Image Processing in the Eye: Like "Magic" Evolution News & Views January 16, 2014 5:33 The amount of image processing going on in the eyeball is astounding. Did you know that the signal from your retina splits into some 20 channels that analyze the image before it reaches the brain? A pair of German neuroscientists, writing in Current Biology, describe as "magic" how two of those channels work at the neural level. They begin by commenting on how we enjoy the best of both design constraints: The visual system of primates, including that of humans, famously features both exquisite spatial acuity and a high temporal resolution. This dual focus on both 'sharpness' and 'speed' is made possible through different processing streams set up already in the retina. In a recent study, Puthussery et al. now show that key differences in the processing streams that are thought to underlie these visual abilities are already set up right after the first synapse of the visual system -- in retinal bipolar cells.
The retina breaks the visual world into several parallel representations prior to transmission to the brain. Each representation, or 'channel', is based on a different type of retinal ganglion cell that carries information about specific features of the visual scene -- such as edges, directed motion or 'color'. Of the 20 or so types of ganglion cells that exist in the primate retina, two in particular have attracted considerable attention since they were first described in the 1940s: the parasol and midget cells. (Emphasis added.)

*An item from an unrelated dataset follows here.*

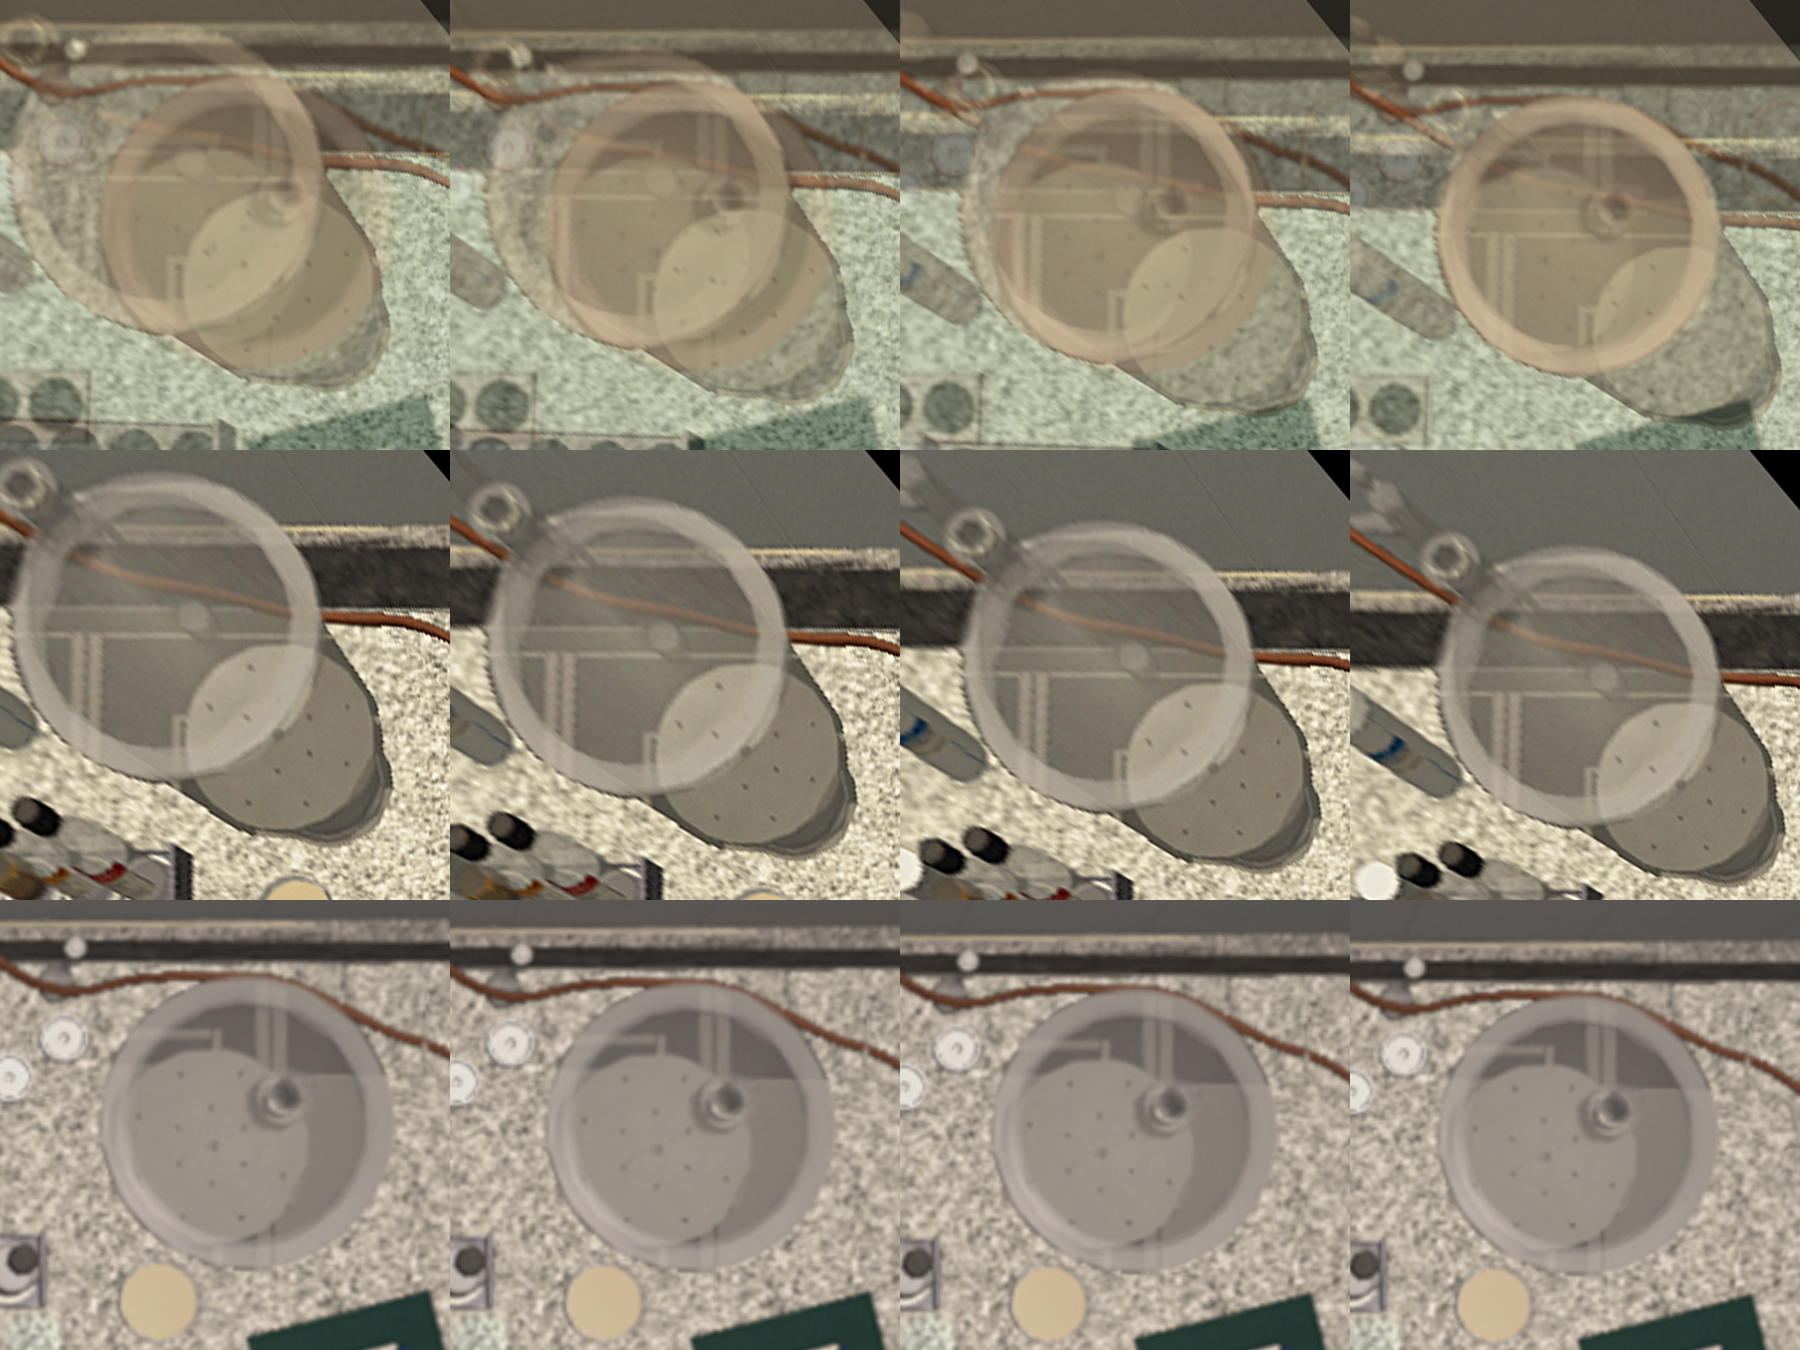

The authors go on to describe how the "parasol ganglion cells" are responsible for "fast, low acuity" while the "midget ganglion cells" provide "slow, high acuity." What makes the difference? At least three factors are involved: (1) the way they are wired in parallel with the bipolar cells (between the photoreceptors and the amacrine cells), (2) the way they are wired in series with the amacrine cells (between the bipolar cells and the ganglion cells), and (3) the waveforms of the electrical output of the bipolar cells.